Женщина взяла из-под ног ночную рубашку сына, медленно отжала ее. Помолчала. Потом повернулась к хозяйке маяка и, низко склонив голову, произнесла:

— Будьте любезны, очень прошу вас…

Все женщины считали себя обязанными вмешаться. Они подняли переполох, словно утки, они шумели и галдели. Наконец решили вместе с хозяйкой маяка на переговоры с Тэруёси отправить целую делегацию. Хозяйка согласилась. Пять женщин, кроме матери Синдзи, быстро отжали белье и отправились домой. Они договорились встретиться на повороте по пути к дому Тэруёси.

Мать Тиёко стояла в темной прихожей дома Мияда.

— Добрый день!

Ее голос прозвучал молодо и уверенно. На приветствие никто не ответил. Женщины заглянули в прихожую. Их глаза горели от нетерпения. Мать Тиёко снова поздоровалась. Ее голос эхом отозвался в пустом доме.

Вскоре заскрипели ступеньки, появился Тэруёси в летнем кимоно. Видимо, дочери не было дома.

— А-а, хозяйка маяка! — пробормотал он, остановившись у дверей.

В его взгляде не было ни тени радушия. Седые волосы на голове были взъерошены, словно грива. Если бы на месте хозяйки оказался кто-нибудь другой, то сбежал бы уже давно, не дожидаясь приглашения. Жена смотрителя переборола в себе робость и произнесла:



— Вот зашла к вам в гости, хотела бы поговорить…

— Ну, раз такое дело, то проходите, пожалуйста!

Тэруёси повернулся к ней спиной и живо поднялся по лестнице. Он пригласил гостью в комнату на втором этаже, а сам присел перед стойками токонома. Он не был удивлен, когда следом в гостиную вошли еще пять женщин. Не обращая внимания на гостей, он уставился в распахнутое окно. Он обмахивался веером с рисунком красавицы, рекламирующей аптеку в Тобе.

Из окна виднелся порт Утадзимы. У дамбы были пришвартованы только две кооперативные лодки. Вдалеке, над заливом Исэ, стояли летние облака. Из-за того что снаружи было слишком светло, в комнате, наоборот, казалось сумрачно.

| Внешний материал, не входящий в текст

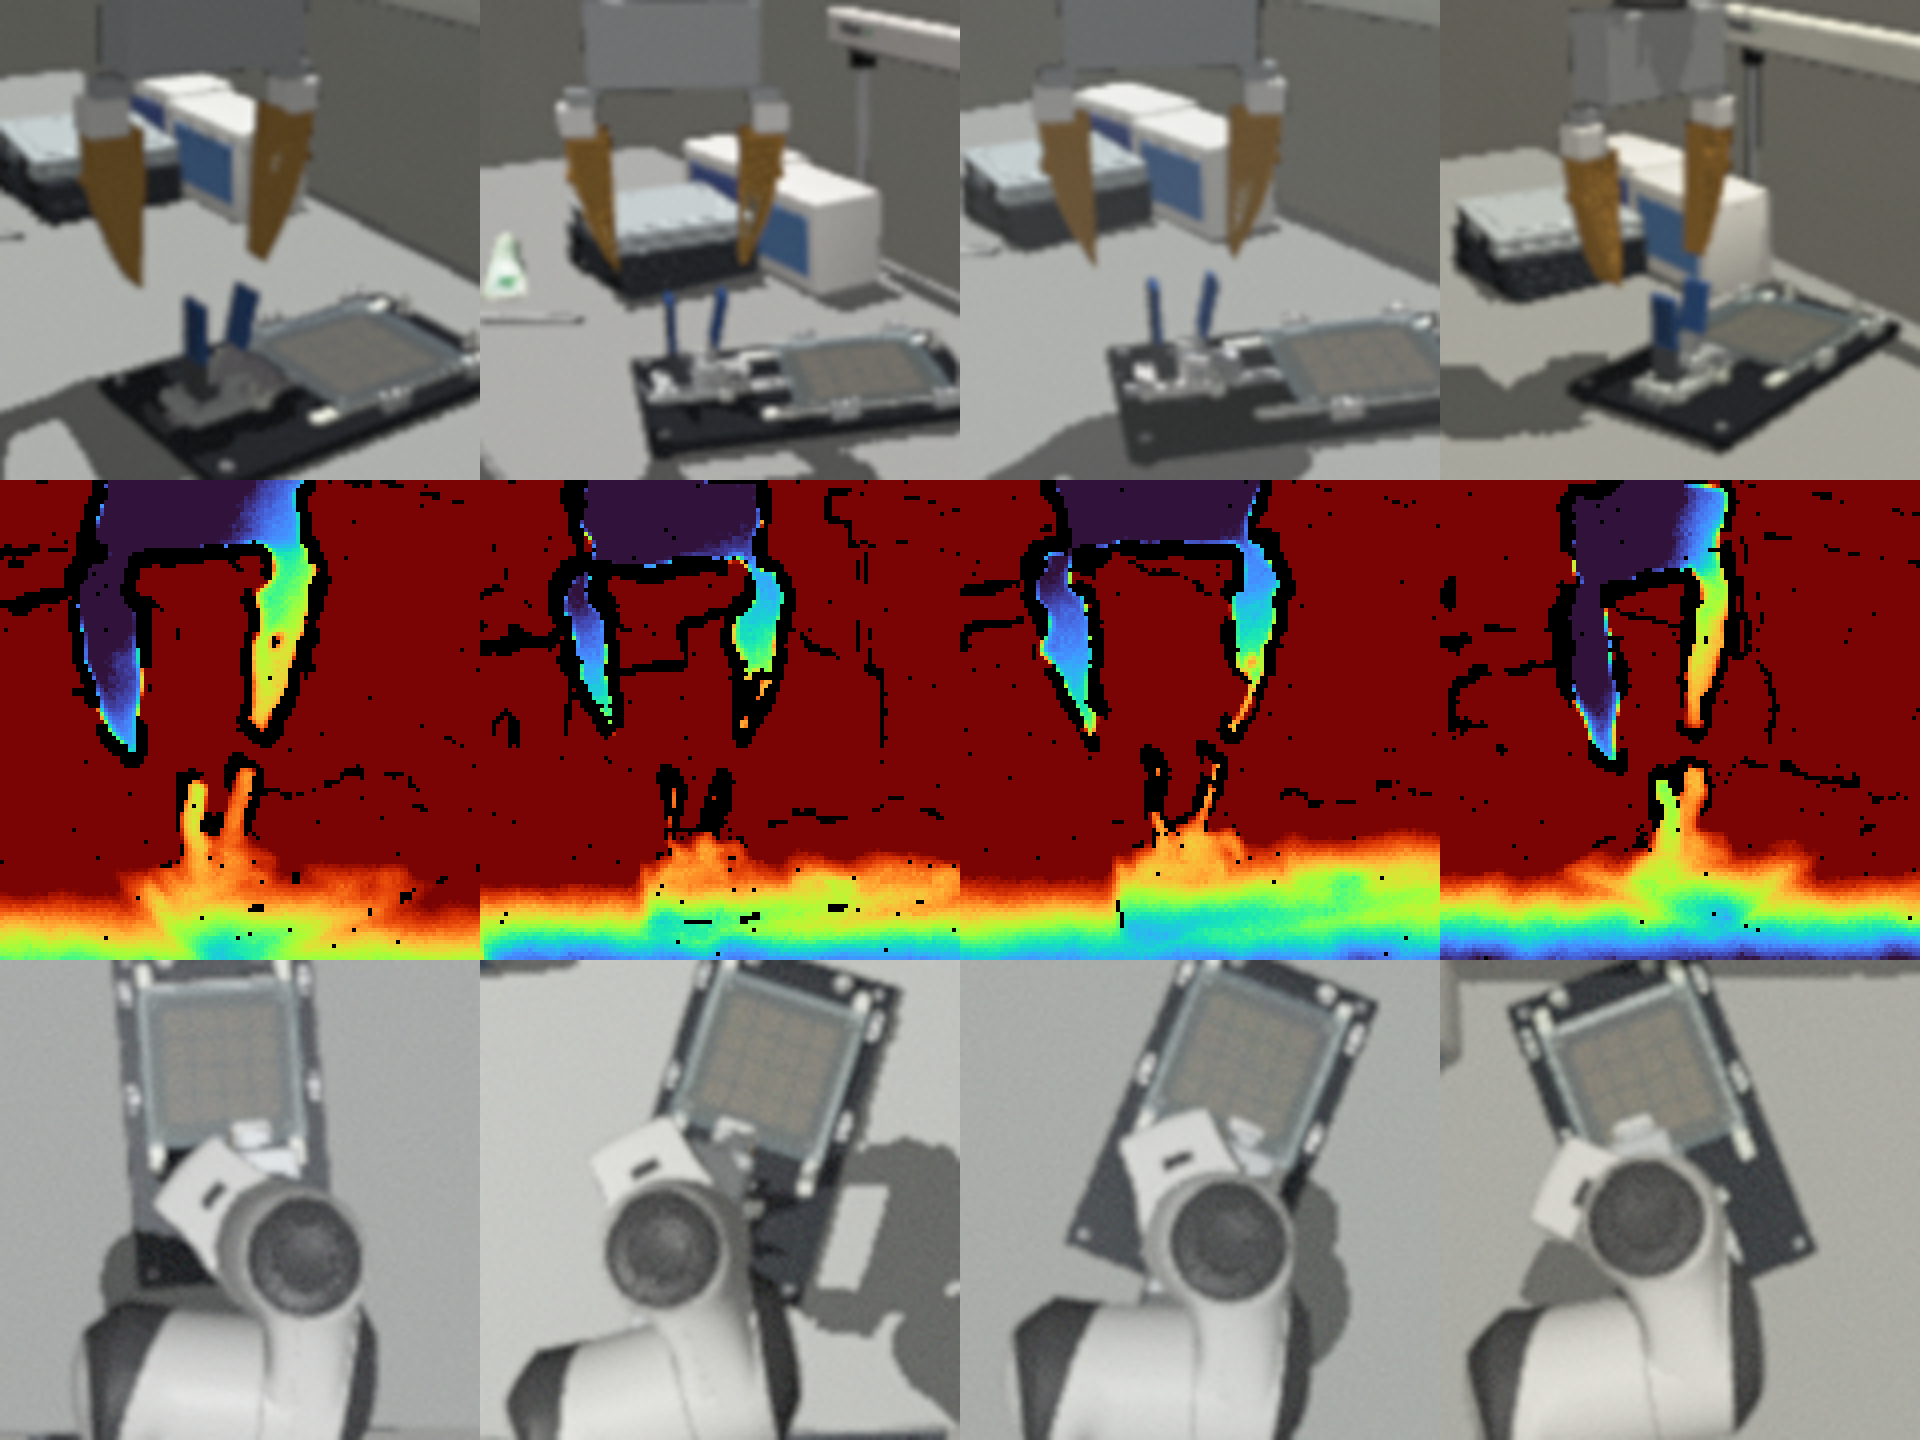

В нише висела гравюра бывшего губернатора префектуры Миэ: дерево с переплетенными корнями и петух с распущенным хвостом и гребнем. Перья птицы, которая на картине выглядела как живая, были выписаны детально. Черная гравюра излучала свет.

Жена смотрителя маяка присела у застеленного скатертью стола. Пять ныряльщиц в простеньких платьях прошли через бамбуковые шторы над входом и тихонько расселись по углам комнаты. Куда подевалась их прежняя храбрость?

Тэруёси молча повернул голову в другую сторону.

В комнате было душно. Над всеми нависла тяжелая послеполуденная тишина, жужжали большие зеленые мухи. Жена смотрителя маяка то и дело вытирала пот. Потом, прервав молчание, спокойно произнесла:

— Я хотела поговорить о вашей дочери, о Хацуэ, и о Синдзи Кубо…

Тэруёси снова отвернулся. Выдержав паузу, он произнес пренебрежительно:

— А-а, стало быть, о Хацуэ и Синдзи?

— Да.

Тэруёси впервые посмотрел на гостью и без тени улыбки сказал:

— Так ведь все уже решено. Хацуэ выходит за Синдзи замуж.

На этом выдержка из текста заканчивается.